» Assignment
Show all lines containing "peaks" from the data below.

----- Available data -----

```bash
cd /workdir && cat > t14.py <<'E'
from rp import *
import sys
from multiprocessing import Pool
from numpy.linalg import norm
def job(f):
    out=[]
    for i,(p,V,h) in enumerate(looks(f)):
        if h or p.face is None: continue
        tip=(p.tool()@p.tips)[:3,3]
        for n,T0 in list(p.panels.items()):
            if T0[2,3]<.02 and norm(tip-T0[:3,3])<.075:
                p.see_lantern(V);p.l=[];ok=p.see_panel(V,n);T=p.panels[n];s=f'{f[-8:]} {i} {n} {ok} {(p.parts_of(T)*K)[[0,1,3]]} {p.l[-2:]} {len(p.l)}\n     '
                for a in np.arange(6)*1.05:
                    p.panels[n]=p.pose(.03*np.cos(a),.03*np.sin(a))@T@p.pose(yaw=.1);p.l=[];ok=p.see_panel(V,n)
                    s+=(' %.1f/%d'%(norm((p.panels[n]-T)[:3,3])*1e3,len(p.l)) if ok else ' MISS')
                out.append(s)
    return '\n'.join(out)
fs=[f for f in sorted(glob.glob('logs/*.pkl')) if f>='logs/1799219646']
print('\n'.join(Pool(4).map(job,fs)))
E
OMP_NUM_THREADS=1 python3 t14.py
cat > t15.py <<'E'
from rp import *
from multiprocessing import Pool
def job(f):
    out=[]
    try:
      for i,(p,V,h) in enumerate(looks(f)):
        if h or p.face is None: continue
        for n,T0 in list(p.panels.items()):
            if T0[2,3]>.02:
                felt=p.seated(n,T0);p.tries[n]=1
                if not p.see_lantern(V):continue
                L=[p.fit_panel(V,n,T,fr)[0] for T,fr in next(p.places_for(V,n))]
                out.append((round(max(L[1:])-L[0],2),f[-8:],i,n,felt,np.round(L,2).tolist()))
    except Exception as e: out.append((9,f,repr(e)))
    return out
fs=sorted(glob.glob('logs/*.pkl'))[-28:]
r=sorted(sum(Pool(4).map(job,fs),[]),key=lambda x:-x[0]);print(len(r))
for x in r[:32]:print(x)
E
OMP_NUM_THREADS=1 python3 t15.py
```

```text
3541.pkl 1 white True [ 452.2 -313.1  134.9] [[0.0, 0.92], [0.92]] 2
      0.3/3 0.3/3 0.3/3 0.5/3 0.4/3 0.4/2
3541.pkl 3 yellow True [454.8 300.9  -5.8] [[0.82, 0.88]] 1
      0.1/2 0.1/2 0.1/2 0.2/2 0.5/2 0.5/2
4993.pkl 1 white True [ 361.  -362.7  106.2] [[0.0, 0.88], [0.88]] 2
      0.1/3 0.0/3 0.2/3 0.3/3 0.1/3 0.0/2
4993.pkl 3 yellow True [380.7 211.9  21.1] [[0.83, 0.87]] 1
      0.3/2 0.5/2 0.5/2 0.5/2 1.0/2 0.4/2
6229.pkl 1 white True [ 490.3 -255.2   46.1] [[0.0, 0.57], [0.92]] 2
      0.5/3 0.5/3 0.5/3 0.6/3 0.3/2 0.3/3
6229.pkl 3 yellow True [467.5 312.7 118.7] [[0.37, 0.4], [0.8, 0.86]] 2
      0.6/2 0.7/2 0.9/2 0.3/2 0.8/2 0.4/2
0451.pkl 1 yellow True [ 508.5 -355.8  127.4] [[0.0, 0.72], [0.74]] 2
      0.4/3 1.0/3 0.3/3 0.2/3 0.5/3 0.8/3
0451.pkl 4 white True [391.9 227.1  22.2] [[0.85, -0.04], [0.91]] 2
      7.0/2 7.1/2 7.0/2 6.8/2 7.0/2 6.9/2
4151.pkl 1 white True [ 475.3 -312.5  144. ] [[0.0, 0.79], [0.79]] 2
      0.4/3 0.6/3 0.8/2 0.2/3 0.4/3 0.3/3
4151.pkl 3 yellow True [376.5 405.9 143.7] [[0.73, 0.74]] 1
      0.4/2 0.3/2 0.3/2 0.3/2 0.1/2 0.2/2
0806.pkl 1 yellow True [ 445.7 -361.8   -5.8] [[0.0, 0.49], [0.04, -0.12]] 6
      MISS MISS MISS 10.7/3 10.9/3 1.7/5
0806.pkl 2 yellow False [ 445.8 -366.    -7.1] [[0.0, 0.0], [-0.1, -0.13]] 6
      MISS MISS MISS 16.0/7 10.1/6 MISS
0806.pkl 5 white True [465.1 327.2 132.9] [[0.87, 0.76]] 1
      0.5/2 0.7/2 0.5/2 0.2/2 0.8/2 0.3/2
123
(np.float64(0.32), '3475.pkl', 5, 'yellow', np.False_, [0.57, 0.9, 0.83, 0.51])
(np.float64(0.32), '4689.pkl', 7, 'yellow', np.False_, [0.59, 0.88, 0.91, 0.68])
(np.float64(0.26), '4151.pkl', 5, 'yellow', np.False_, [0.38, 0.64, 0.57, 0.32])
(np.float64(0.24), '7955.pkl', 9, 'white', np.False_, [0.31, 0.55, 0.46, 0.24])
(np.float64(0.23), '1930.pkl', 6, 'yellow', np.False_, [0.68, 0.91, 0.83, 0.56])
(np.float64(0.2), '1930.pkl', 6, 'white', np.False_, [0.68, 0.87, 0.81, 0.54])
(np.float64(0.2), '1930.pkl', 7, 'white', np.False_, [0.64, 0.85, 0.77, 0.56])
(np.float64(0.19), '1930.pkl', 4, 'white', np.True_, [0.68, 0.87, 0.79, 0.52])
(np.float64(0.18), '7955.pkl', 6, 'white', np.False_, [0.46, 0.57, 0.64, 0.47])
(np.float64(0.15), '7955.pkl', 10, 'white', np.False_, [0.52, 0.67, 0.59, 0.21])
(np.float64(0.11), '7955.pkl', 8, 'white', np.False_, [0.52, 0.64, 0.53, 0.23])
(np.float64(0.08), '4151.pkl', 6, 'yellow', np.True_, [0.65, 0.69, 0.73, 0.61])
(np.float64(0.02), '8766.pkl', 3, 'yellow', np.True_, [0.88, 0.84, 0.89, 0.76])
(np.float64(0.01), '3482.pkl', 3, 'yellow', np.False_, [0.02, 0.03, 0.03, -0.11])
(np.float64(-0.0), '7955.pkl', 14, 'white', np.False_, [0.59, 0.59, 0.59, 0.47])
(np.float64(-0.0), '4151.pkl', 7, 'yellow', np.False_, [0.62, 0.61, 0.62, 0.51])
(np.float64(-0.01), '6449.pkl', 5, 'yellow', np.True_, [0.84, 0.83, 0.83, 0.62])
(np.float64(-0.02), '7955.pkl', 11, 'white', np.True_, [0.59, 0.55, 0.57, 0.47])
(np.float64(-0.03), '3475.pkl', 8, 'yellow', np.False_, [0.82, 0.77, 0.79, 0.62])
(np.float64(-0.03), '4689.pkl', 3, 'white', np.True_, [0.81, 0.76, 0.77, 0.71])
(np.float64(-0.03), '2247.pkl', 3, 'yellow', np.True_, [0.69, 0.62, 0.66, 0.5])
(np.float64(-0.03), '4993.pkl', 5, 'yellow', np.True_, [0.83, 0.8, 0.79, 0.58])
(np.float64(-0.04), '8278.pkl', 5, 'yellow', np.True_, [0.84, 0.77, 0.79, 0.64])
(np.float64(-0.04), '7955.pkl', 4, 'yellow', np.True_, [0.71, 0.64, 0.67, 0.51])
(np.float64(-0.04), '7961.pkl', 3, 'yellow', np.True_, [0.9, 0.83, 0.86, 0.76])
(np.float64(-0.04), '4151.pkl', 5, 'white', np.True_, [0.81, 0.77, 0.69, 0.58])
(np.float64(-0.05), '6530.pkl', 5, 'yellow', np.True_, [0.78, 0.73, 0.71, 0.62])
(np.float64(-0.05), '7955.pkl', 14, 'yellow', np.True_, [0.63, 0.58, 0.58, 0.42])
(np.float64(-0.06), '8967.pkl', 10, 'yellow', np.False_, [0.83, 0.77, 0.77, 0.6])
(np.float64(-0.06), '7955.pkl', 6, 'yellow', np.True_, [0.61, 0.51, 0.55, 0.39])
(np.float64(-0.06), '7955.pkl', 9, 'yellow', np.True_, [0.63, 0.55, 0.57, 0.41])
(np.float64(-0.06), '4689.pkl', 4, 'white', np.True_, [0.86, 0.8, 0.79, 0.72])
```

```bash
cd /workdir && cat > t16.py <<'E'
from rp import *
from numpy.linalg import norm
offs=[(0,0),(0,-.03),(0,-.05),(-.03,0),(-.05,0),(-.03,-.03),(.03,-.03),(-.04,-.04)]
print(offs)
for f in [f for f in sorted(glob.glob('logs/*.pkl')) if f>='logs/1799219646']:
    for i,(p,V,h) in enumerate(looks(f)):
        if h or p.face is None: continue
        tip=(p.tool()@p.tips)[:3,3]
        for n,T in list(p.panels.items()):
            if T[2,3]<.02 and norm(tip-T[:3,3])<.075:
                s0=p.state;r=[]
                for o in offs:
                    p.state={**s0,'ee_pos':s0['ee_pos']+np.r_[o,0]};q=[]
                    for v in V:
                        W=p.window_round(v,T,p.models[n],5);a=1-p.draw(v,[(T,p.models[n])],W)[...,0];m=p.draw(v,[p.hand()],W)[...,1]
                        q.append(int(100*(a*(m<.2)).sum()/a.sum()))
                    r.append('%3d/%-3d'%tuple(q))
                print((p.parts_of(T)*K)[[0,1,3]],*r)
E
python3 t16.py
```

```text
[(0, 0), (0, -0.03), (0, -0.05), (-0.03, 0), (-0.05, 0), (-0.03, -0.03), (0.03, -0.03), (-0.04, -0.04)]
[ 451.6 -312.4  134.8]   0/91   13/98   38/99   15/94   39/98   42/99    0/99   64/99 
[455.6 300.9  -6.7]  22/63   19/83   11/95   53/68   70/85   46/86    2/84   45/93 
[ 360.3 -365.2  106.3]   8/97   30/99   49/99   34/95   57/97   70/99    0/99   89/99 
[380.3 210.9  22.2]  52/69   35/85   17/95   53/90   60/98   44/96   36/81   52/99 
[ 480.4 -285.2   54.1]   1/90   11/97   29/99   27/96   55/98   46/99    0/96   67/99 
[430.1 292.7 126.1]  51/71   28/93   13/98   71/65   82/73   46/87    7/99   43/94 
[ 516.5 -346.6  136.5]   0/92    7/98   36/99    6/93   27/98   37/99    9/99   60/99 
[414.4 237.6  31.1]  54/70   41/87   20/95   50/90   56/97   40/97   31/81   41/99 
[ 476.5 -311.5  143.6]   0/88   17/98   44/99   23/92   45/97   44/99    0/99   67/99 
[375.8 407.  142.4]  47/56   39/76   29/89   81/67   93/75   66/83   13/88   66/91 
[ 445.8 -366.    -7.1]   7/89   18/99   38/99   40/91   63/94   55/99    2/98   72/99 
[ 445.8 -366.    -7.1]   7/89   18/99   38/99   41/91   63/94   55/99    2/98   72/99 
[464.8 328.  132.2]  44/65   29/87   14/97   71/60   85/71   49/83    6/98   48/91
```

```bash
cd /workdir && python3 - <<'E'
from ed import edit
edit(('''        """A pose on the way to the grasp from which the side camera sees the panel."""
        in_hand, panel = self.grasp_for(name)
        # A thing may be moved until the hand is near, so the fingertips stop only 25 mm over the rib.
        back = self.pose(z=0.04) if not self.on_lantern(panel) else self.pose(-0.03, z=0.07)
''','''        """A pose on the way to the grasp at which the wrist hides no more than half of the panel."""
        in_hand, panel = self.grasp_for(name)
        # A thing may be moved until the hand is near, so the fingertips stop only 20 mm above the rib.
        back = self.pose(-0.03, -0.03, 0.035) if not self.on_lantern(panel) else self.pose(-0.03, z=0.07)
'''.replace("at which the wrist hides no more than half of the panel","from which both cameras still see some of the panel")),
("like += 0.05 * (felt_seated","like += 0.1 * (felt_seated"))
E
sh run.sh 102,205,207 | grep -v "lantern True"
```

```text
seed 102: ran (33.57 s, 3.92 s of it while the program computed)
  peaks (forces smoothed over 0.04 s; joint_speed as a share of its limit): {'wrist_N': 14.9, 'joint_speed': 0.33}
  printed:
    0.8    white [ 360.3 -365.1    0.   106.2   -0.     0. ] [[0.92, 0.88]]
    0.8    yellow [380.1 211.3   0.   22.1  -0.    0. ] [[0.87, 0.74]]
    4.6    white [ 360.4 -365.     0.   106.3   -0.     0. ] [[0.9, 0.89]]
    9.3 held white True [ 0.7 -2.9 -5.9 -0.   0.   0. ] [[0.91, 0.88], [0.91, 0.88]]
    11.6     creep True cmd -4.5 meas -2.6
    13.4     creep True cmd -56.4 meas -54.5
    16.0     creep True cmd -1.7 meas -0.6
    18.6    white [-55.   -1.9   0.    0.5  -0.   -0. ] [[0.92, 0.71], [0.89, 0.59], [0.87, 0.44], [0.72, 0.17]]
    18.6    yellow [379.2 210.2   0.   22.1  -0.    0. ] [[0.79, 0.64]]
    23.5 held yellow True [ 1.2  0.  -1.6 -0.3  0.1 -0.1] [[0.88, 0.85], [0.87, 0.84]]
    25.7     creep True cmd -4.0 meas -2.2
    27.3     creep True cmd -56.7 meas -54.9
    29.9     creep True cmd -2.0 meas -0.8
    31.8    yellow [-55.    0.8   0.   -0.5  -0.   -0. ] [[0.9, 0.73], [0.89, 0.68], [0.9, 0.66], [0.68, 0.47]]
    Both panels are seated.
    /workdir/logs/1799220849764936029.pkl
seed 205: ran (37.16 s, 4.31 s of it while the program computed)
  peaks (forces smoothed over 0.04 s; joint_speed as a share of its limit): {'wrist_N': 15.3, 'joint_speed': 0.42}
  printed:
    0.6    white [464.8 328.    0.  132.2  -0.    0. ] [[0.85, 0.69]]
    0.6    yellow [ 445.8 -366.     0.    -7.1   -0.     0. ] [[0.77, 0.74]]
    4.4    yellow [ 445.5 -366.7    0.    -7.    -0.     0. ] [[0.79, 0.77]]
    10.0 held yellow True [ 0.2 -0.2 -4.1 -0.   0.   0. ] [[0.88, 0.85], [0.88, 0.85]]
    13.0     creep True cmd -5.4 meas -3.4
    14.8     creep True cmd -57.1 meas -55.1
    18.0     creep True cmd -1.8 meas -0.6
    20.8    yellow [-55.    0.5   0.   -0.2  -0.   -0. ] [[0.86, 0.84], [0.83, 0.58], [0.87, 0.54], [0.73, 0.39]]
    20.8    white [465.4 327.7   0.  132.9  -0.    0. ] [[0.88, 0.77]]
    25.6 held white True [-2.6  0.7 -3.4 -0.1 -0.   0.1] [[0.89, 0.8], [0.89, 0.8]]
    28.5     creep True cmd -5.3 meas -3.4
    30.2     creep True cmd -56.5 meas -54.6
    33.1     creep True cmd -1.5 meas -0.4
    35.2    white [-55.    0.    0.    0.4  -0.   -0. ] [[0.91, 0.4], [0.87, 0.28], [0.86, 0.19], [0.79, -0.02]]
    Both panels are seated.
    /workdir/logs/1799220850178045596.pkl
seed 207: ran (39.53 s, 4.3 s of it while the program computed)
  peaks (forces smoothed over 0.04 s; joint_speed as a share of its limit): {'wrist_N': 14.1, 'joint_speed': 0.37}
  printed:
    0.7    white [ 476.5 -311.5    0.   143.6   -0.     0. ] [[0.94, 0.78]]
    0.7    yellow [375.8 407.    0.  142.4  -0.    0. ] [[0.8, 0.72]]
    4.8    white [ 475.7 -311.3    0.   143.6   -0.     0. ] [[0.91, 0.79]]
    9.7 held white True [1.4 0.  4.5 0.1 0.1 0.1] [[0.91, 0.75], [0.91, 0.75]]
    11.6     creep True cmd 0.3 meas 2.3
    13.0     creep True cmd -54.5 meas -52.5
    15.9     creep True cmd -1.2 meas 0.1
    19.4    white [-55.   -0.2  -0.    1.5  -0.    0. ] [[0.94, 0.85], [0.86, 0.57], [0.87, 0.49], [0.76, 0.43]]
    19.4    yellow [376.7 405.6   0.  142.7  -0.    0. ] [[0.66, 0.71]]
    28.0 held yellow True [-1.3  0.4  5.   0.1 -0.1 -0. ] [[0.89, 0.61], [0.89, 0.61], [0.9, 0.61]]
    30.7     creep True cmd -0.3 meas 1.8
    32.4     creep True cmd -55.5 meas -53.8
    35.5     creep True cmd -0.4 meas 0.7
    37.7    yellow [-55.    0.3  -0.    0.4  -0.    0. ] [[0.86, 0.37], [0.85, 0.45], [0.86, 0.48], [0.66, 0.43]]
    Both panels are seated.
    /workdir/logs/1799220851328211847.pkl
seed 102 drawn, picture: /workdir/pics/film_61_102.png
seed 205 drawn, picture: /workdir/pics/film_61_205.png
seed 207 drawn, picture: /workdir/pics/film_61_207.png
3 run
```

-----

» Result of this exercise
  peaks (forces smoothed over 0.04 s; joint_speed as a share of its limit): {'wrist_N': 14.9, 'joint_speed': 0.33}
  peaks (forces smoothed over 0.04 s; joint_speed as a share of its limit): {'wrist_N': 15.3, 'joint_speed': 0.42}
  peaks (forces smoothed over 0.04 s; joint_speed as a share of its limit): {'wrist_N': 14.1, 'joint_speed': 0.37}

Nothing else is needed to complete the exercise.